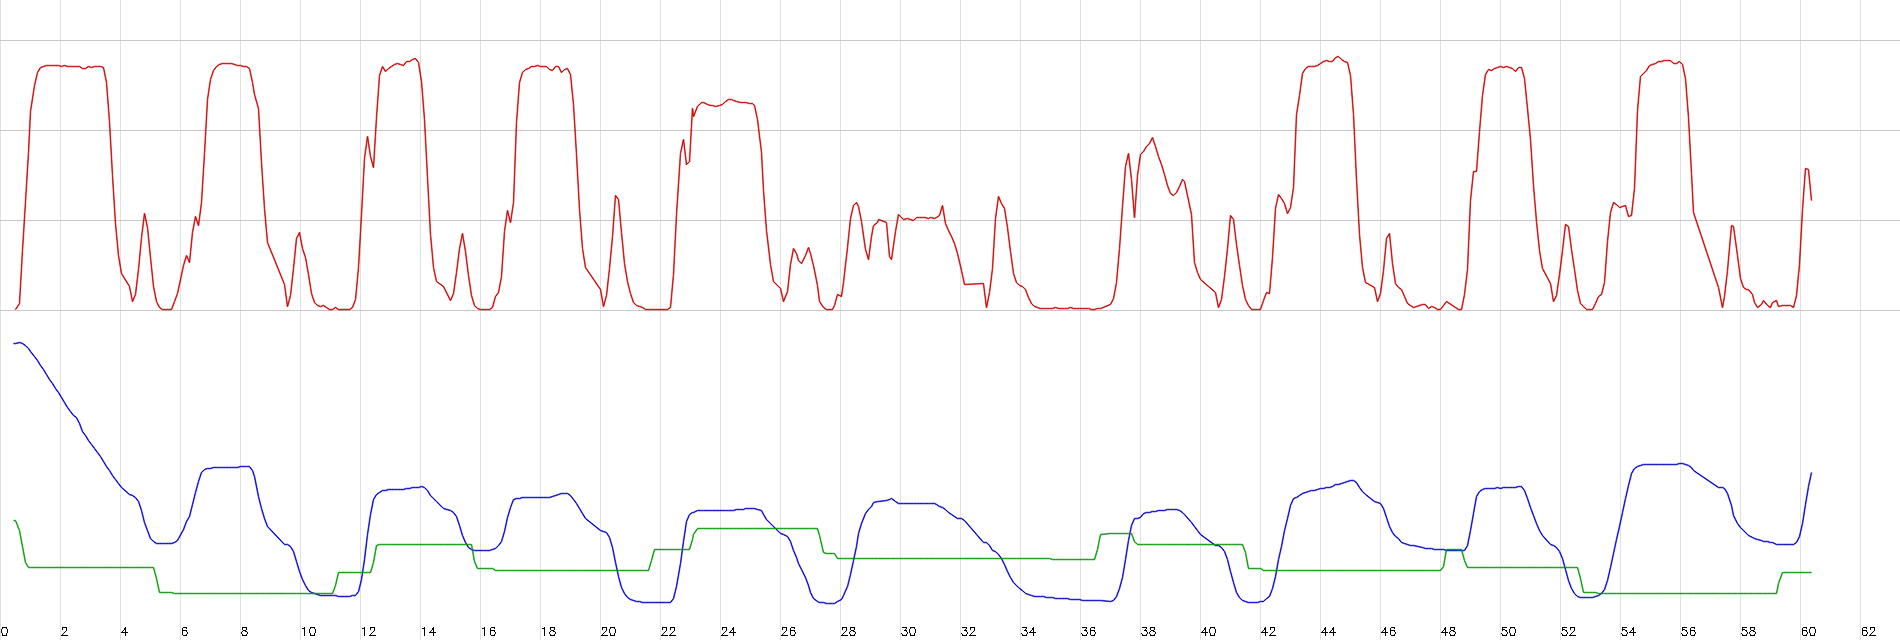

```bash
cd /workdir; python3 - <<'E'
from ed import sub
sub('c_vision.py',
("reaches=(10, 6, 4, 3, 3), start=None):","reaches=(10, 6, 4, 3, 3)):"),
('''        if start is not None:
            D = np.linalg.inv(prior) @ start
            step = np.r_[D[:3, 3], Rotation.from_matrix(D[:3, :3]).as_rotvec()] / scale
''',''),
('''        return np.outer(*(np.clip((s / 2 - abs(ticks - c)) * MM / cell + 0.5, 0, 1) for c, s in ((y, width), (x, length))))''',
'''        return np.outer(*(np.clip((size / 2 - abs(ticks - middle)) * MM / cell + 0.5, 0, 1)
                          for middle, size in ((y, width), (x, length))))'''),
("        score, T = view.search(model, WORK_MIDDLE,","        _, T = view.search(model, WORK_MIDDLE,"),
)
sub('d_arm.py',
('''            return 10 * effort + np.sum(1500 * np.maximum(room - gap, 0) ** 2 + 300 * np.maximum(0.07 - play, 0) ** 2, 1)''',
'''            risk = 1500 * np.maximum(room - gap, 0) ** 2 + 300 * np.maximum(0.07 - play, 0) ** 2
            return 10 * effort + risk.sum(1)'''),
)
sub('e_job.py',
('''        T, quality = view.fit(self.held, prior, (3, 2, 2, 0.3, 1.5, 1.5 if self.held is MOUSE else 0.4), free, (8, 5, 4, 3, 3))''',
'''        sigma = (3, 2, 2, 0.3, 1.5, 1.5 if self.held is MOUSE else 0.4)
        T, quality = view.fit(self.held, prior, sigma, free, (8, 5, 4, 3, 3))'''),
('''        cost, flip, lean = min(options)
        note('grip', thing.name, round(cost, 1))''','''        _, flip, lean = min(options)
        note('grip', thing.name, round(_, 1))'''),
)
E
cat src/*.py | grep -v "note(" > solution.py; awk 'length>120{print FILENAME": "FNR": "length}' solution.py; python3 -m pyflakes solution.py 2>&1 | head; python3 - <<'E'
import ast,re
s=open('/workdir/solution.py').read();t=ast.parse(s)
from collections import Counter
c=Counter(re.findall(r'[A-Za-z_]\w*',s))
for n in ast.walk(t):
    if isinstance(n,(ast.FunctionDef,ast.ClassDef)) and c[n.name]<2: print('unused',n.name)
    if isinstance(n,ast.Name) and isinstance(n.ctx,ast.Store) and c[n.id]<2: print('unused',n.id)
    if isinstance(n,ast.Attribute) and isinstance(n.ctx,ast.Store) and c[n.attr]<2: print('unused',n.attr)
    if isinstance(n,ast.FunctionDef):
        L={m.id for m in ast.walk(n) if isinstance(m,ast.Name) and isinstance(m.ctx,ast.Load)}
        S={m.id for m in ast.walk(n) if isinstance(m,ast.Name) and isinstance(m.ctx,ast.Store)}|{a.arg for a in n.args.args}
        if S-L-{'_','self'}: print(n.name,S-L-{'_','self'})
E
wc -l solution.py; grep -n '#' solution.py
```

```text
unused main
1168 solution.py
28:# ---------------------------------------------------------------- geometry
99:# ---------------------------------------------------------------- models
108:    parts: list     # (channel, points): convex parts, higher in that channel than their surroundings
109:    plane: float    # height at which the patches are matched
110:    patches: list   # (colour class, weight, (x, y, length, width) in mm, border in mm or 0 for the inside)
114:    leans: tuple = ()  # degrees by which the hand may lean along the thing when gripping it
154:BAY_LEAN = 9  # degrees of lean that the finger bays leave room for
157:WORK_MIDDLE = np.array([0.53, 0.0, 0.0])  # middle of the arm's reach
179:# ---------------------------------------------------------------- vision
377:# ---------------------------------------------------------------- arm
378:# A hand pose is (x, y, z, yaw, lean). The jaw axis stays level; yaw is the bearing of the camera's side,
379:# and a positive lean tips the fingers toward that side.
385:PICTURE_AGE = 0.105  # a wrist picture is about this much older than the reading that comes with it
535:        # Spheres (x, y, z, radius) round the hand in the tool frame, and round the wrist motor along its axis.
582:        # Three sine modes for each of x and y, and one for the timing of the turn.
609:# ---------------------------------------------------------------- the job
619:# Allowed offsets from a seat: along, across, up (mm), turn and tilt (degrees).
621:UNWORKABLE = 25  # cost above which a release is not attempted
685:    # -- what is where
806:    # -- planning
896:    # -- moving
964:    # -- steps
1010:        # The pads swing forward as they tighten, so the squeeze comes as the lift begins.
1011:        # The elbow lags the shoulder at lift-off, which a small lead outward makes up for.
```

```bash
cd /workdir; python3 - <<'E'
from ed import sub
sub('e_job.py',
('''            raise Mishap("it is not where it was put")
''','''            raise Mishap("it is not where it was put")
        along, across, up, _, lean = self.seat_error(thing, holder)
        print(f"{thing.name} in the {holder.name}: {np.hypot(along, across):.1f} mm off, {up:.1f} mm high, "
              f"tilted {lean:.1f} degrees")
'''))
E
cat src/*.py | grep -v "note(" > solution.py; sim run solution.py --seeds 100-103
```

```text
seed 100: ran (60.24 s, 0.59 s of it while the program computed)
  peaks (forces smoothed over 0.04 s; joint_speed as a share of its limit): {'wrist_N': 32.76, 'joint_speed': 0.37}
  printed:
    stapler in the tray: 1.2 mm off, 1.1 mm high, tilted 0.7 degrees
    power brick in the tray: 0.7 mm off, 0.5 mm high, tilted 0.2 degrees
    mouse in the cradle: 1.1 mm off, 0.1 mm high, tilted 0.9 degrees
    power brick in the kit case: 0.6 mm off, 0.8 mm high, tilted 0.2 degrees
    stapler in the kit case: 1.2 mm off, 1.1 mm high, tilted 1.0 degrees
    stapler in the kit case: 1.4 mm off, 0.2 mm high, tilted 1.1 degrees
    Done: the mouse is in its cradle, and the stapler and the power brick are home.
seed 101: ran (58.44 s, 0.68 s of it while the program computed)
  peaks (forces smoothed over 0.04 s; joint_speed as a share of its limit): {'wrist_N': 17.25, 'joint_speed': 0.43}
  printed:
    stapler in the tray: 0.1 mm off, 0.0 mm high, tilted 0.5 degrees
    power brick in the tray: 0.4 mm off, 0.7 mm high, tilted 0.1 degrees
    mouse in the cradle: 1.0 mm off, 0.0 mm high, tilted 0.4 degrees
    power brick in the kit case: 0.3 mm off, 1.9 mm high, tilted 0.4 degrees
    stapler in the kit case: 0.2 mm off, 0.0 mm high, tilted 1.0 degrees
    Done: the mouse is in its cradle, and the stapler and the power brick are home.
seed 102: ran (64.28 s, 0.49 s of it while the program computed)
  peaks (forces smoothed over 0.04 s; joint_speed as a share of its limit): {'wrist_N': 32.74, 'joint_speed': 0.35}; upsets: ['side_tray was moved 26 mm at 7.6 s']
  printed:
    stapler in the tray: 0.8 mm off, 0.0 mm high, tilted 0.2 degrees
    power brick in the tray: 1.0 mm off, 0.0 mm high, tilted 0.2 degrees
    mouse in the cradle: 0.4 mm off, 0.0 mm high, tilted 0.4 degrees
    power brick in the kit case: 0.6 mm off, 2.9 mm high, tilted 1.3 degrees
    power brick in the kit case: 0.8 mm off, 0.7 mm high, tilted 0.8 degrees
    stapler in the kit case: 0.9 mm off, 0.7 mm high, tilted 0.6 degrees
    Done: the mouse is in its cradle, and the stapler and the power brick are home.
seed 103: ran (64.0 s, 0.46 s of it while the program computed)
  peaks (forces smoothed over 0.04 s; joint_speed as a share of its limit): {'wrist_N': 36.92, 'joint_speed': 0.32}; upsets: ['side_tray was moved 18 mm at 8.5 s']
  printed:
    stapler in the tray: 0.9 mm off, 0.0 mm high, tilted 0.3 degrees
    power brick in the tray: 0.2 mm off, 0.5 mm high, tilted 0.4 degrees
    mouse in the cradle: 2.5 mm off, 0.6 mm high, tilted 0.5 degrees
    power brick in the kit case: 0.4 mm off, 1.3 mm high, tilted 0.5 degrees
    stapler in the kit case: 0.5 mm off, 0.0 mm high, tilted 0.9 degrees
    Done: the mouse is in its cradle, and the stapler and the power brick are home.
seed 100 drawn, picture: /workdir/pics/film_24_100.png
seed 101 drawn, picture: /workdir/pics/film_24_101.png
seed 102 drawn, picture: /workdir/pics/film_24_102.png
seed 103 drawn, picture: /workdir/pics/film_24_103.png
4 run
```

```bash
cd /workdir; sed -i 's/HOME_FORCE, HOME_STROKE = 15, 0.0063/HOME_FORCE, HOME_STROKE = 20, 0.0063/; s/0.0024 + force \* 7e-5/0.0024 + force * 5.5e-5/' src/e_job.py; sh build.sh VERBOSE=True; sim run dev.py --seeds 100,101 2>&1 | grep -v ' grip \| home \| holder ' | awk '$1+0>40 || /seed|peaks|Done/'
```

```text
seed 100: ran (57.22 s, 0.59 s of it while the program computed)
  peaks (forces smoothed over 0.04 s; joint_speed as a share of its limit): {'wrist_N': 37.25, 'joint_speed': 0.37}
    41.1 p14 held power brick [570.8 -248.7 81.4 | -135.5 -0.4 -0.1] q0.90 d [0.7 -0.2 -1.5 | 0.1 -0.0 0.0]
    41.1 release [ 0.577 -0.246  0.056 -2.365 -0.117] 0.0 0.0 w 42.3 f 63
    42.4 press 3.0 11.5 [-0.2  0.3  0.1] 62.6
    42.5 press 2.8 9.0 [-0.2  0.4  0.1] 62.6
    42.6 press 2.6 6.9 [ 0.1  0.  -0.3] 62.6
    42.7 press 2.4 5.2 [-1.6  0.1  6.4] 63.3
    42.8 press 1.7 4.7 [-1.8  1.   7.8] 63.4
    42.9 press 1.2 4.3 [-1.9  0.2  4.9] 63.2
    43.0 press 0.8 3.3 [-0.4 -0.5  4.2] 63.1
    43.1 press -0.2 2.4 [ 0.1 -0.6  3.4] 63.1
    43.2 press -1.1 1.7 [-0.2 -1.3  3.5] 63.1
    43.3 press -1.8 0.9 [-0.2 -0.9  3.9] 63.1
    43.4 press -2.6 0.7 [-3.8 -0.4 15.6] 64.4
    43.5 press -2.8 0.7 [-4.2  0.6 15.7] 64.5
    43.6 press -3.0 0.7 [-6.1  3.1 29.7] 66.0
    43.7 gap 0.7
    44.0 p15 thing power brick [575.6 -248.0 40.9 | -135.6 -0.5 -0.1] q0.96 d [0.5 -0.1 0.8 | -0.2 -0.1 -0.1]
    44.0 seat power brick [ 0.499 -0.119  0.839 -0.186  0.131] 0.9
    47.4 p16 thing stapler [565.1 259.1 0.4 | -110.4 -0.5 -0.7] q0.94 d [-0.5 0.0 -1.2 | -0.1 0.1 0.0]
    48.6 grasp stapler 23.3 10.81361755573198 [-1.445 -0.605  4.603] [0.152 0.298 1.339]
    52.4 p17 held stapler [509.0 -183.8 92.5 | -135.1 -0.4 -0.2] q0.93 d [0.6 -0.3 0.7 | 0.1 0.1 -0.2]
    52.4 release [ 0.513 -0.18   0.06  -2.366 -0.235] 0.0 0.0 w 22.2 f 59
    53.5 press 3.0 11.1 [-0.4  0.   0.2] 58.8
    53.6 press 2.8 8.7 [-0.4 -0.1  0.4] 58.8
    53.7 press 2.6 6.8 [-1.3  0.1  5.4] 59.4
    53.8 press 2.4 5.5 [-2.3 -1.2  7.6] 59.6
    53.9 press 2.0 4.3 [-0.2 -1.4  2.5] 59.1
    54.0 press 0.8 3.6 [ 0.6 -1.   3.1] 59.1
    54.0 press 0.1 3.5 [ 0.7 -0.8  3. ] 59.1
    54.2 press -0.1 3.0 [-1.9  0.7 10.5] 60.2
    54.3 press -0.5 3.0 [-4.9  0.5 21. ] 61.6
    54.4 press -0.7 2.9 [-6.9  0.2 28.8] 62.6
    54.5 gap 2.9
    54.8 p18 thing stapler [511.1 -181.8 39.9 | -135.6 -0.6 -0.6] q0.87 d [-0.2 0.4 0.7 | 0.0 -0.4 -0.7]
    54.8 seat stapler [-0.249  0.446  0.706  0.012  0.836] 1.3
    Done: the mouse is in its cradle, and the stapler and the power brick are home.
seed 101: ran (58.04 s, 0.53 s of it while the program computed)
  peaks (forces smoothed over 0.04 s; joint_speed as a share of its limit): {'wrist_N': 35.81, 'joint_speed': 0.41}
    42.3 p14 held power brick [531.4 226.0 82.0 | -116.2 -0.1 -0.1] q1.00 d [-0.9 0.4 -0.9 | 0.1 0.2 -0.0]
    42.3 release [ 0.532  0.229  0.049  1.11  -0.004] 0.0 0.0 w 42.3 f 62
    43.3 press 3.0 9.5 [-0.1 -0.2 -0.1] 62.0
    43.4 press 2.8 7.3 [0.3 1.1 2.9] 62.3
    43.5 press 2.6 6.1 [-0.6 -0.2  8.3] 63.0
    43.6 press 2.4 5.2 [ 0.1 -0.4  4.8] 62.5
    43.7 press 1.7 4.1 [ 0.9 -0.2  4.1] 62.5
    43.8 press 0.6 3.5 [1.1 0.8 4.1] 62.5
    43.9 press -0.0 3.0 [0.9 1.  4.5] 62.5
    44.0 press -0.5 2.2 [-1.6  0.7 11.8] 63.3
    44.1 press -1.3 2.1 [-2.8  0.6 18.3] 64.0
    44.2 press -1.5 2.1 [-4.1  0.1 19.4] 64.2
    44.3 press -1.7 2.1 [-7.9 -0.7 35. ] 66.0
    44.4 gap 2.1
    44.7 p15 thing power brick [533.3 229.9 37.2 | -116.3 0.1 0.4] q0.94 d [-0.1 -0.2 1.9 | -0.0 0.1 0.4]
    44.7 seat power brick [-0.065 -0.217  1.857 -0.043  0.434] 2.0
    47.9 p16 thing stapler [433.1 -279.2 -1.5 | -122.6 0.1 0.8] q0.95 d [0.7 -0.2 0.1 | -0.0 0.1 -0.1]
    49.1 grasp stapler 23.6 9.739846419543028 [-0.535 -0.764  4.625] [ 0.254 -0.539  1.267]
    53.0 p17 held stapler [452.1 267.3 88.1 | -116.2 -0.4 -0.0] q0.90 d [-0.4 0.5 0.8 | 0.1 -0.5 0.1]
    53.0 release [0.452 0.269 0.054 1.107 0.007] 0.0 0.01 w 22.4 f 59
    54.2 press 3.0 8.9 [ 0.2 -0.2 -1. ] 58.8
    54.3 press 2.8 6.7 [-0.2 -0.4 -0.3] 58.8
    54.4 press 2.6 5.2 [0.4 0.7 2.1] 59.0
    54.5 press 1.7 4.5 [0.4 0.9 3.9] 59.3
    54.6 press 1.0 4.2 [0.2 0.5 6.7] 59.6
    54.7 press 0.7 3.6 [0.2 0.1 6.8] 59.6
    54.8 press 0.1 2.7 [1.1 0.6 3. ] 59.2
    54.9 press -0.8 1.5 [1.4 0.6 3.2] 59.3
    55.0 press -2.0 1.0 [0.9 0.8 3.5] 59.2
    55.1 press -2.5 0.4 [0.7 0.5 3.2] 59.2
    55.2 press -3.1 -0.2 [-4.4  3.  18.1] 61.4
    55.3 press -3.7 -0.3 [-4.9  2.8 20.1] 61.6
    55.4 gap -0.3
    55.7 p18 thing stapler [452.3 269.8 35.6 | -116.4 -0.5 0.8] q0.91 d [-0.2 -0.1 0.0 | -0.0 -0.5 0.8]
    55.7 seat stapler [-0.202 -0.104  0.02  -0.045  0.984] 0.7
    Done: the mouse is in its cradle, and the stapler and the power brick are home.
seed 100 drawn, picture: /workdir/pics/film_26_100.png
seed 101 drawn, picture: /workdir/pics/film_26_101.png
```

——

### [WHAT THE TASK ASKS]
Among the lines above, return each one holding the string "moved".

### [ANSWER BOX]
  peaks (forces smoothed over 0.04 s; joint_speed as a share of its limit): {'wrist_N': 32.74, 'joint_speed': 0.35}; upsets: ['side_tray was moved 26 mm at 7.6 s']
  peaks (forces smoothed over 0.04 s; joint_speed as a share of its limit): {'wrist_N': 36.92, 'joint_speed': 0.32}; upsets: ['side_tray was moved 18 mm at 8.5 s']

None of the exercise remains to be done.